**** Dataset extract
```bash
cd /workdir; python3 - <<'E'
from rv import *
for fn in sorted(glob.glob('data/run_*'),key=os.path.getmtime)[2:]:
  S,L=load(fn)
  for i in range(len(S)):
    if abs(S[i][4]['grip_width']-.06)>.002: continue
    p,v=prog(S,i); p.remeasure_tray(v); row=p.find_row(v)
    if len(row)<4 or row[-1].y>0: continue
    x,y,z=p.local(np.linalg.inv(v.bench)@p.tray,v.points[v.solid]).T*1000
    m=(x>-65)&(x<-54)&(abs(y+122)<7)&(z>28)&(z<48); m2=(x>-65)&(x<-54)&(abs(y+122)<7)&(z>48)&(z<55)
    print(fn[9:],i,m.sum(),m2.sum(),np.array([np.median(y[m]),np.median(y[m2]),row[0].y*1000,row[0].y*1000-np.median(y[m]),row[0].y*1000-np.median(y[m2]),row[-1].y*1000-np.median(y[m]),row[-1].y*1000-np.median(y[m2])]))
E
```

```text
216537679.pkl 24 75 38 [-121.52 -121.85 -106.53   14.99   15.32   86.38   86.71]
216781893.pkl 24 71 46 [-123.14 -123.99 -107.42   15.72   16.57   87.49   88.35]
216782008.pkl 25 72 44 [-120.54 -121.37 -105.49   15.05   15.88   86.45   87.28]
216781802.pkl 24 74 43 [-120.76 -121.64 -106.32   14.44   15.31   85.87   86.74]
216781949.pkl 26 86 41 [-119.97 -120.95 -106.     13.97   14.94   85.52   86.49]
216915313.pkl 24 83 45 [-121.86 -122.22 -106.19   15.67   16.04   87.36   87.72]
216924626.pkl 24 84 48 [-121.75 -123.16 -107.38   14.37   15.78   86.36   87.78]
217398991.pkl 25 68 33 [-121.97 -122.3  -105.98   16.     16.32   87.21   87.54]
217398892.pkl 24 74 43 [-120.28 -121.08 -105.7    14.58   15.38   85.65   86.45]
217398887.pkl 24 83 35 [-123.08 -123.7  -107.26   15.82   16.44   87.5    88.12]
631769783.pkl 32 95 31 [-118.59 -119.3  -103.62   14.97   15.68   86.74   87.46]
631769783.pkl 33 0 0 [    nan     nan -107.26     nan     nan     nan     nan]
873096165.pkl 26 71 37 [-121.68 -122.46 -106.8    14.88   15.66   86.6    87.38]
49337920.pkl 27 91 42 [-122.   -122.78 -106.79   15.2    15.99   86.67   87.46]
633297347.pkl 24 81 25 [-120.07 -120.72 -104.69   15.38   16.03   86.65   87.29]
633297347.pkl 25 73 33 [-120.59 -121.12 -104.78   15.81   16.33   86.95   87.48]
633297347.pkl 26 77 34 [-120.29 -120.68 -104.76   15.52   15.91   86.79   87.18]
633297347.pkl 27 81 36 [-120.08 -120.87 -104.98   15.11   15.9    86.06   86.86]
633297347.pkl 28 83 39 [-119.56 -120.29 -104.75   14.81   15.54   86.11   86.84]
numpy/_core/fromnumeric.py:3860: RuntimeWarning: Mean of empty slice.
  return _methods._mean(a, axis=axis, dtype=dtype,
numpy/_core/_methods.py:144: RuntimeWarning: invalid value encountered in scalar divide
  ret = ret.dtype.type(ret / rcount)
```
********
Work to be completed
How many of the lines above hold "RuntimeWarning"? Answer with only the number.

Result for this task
2